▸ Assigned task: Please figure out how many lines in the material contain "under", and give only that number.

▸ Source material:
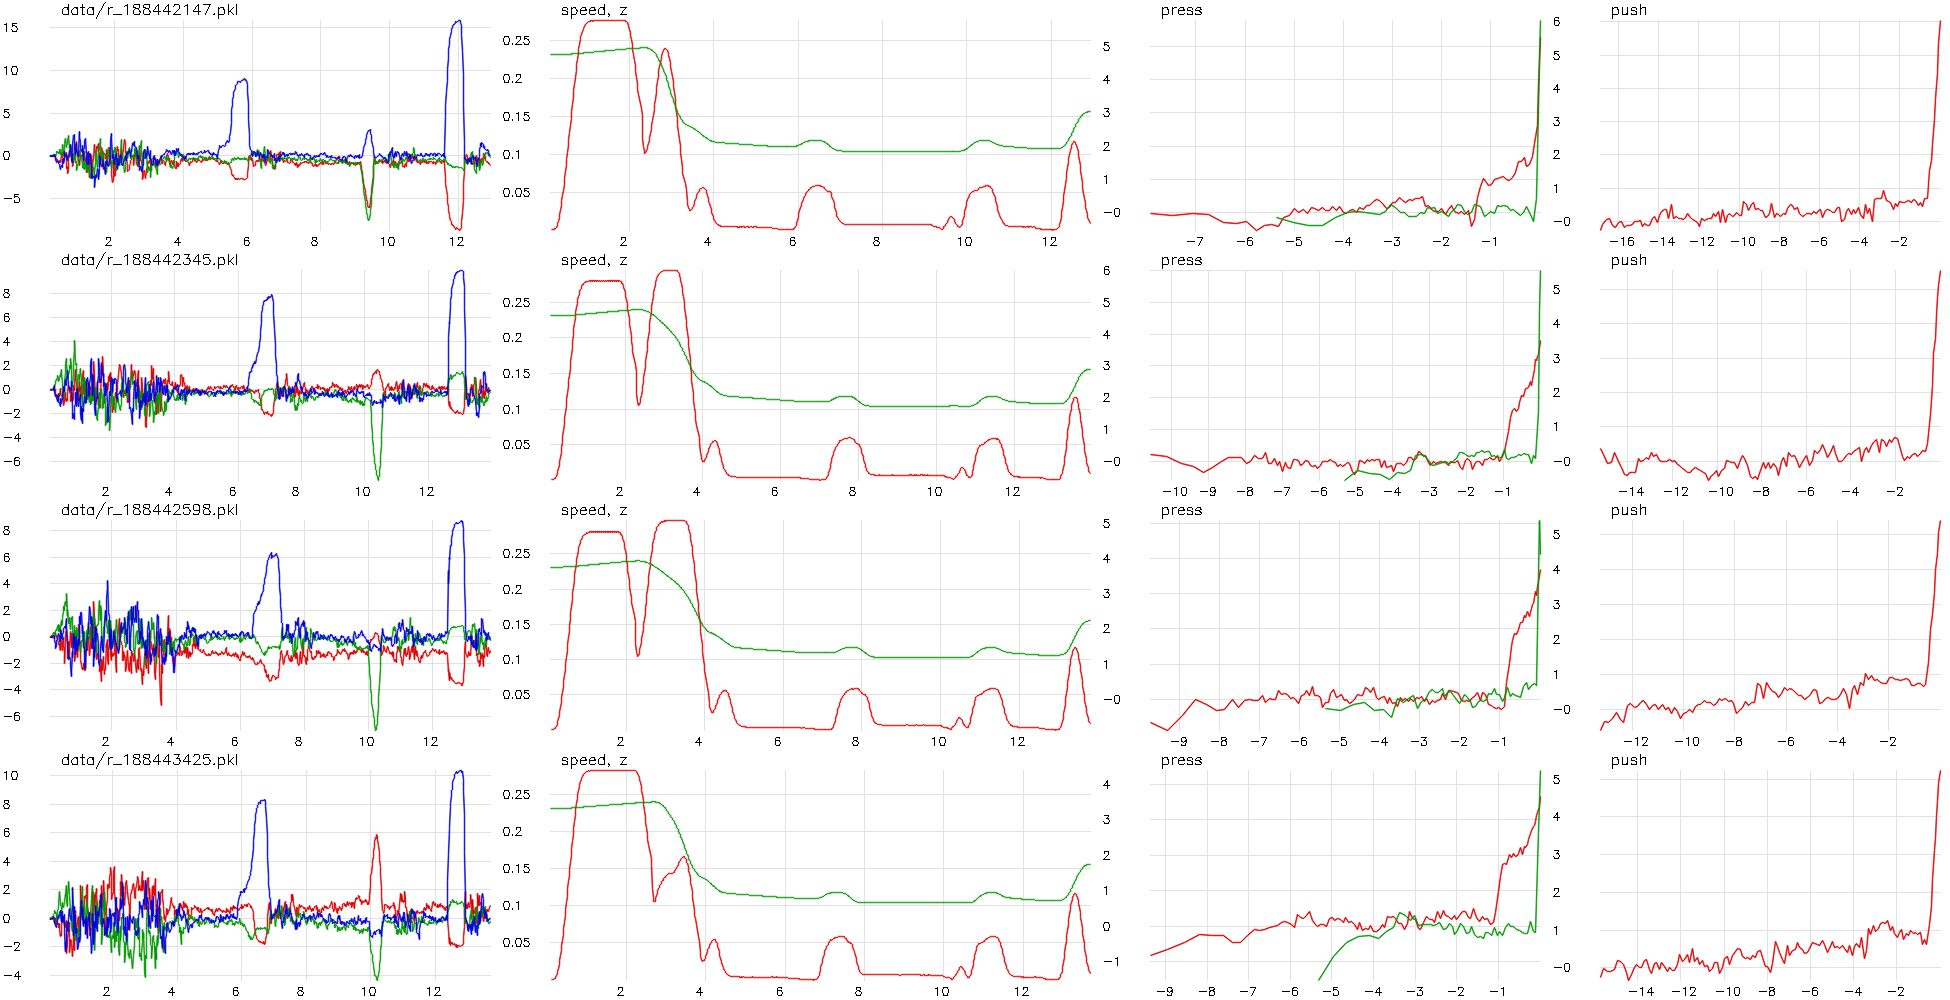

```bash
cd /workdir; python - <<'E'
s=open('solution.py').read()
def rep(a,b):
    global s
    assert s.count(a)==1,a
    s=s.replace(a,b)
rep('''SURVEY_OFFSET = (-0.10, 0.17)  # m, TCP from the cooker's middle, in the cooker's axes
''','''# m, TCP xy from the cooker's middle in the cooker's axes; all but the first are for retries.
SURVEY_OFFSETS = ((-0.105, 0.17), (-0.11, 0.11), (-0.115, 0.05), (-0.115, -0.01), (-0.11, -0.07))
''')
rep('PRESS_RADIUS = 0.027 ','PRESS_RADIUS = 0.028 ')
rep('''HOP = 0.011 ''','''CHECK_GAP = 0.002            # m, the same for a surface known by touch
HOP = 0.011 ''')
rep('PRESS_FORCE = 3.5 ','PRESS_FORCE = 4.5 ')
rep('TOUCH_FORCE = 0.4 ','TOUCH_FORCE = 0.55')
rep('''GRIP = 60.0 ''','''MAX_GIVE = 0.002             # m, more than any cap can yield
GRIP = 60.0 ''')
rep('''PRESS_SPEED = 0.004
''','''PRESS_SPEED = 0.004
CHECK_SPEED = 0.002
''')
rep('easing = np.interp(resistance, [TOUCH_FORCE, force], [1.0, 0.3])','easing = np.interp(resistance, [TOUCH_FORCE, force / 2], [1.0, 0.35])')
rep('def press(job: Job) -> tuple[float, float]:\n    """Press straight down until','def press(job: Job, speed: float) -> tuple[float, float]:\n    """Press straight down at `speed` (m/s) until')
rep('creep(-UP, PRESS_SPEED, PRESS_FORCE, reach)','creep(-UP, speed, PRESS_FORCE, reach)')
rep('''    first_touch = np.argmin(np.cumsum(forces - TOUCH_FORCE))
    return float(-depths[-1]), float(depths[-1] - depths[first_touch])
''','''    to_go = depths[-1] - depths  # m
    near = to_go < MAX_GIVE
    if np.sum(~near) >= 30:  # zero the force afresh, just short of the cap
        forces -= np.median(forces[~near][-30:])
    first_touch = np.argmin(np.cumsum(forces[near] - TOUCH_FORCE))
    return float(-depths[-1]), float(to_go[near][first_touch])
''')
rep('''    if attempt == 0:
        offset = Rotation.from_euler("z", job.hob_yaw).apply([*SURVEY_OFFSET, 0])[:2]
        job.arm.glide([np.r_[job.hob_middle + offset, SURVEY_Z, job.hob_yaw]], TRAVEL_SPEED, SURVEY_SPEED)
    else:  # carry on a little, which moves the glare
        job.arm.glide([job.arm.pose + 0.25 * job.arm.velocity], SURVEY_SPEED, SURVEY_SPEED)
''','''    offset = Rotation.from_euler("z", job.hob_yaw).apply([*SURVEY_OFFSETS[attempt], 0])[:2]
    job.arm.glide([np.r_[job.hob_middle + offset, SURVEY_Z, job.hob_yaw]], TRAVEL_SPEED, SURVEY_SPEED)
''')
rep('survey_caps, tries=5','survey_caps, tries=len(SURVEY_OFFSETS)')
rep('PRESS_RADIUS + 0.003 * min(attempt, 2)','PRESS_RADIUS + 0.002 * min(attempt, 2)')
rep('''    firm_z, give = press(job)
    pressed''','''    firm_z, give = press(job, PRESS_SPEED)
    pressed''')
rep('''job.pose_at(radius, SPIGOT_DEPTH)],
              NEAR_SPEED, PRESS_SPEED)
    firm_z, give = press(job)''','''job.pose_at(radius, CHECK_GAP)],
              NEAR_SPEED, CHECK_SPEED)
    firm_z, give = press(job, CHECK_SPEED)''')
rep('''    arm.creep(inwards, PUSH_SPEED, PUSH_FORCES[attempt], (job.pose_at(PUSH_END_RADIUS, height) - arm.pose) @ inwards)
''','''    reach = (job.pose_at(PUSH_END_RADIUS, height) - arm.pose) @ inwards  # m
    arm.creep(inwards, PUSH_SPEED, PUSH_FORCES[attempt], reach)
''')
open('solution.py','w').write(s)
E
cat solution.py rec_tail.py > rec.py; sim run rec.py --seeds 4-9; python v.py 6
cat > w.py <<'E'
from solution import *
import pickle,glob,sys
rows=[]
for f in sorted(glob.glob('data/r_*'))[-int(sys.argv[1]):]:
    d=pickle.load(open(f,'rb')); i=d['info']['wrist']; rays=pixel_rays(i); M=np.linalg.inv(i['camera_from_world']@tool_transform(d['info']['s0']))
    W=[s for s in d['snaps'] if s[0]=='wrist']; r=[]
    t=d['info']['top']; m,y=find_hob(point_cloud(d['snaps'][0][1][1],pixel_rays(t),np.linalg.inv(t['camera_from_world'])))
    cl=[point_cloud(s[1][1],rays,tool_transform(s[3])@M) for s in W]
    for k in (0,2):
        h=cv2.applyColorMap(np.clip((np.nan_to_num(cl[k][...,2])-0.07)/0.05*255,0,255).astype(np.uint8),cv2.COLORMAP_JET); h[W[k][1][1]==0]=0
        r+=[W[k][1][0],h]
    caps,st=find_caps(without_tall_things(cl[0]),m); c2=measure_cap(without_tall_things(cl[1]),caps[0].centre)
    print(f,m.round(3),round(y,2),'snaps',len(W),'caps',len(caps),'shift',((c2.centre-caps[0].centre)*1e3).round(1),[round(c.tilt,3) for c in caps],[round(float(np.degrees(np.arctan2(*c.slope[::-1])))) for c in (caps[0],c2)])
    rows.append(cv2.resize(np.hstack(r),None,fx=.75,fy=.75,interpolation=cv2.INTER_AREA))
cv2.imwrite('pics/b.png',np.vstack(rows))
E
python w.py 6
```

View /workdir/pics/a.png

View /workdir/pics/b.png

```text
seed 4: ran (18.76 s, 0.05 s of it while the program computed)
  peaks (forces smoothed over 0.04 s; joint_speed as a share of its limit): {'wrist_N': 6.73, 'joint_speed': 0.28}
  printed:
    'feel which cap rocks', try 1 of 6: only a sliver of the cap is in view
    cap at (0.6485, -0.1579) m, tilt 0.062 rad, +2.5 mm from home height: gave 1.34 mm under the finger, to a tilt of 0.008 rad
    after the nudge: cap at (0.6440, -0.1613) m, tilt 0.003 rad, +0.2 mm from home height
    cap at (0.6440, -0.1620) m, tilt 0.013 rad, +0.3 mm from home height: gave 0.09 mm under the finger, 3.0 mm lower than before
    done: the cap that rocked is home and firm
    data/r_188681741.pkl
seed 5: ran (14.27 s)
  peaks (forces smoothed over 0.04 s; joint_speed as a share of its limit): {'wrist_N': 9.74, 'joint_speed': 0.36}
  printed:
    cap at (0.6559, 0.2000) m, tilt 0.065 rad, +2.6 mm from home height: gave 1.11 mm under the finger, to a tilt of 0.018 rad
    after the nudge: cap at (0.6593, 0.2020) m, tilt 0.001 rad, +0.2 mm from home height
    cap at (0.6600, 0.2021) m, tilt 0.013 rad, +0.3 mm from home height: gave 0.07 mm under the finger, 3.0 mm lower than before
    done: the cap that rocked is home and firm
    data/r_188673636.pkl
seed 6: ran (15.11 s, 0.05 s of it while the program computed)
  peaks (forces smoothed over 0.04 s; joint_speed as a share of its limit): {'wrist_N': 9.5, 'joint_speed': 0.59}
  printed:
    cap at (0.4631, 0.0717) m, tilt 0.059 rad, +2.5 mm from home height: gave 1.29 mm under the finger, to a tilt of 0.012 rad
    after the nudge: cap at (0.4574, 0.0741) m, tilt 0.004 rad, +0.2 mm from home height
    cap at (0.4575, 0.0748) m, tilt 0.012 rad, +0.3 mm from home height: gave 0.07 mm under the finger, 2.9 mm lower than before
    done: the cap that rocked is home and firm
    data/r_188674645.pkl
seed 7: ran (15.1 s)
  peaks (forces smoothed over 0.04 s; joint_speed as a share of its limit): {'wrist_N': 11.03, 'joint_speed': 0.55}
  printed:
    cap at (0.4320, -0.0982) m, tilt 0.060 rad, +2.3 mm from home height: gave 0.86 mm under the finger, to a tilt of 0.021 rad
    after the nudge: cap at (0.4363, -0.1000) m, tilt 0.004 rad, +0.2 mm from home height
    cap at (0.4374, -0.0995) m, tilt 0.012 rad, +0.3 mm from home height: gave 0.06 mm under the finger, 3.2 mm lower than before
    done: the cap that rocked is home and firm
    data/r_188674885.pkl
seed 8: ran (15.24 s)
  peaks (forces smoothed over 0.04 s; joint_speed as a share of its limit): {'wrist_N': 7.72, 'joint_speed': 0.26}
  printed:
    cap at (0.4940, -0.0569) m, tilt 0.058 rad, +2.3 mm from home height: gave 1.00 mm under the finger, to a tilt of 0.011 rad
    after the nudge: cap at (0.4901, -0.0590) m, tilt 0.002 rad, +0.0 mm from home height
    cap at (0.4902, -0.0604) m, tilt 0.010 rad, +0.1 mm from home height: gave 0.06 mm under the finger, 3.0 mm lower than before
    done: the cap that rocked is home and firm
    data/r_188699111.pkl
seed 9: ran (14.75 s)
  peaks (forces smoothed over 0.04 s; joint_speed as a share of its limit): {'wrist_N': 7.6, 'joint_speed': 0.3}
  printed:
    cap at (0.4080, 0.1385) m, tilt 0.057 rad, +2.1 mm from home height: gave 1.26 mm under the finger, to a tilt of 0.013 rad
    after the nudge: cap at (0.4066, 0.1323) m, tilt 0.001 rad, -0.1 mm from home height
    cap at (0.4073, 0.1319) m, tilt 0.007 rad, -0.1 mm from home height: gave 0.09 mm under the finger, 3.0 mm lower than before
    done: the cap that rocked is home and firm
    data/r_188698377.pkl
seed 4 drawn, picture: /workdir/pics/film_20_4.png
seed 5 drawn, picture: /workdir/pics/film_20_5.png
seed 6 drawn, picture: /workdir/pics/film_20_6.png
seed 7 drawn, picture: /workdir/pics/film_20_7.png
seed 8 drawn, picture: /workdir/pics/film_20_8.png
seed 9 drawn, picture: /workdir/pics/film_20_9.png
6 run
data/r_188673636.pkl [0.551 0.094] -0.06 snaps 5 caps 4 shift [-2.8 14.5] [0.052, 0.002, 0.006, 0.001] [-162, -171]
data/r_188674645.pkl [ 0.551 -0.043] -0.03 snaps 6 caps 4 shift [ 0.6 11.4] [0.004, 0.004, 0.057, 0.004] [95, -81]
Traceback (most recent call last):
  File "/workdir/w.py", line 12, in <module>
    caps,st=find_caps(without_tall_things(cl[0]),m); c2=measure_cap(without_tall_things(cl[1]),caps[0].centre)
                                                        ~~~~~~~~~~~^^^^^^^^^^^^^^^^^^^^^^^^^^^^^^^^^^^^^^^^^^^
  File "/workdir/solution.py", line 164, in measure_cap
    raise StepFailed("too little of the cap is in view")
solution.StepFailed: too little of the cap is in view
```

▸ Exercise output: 12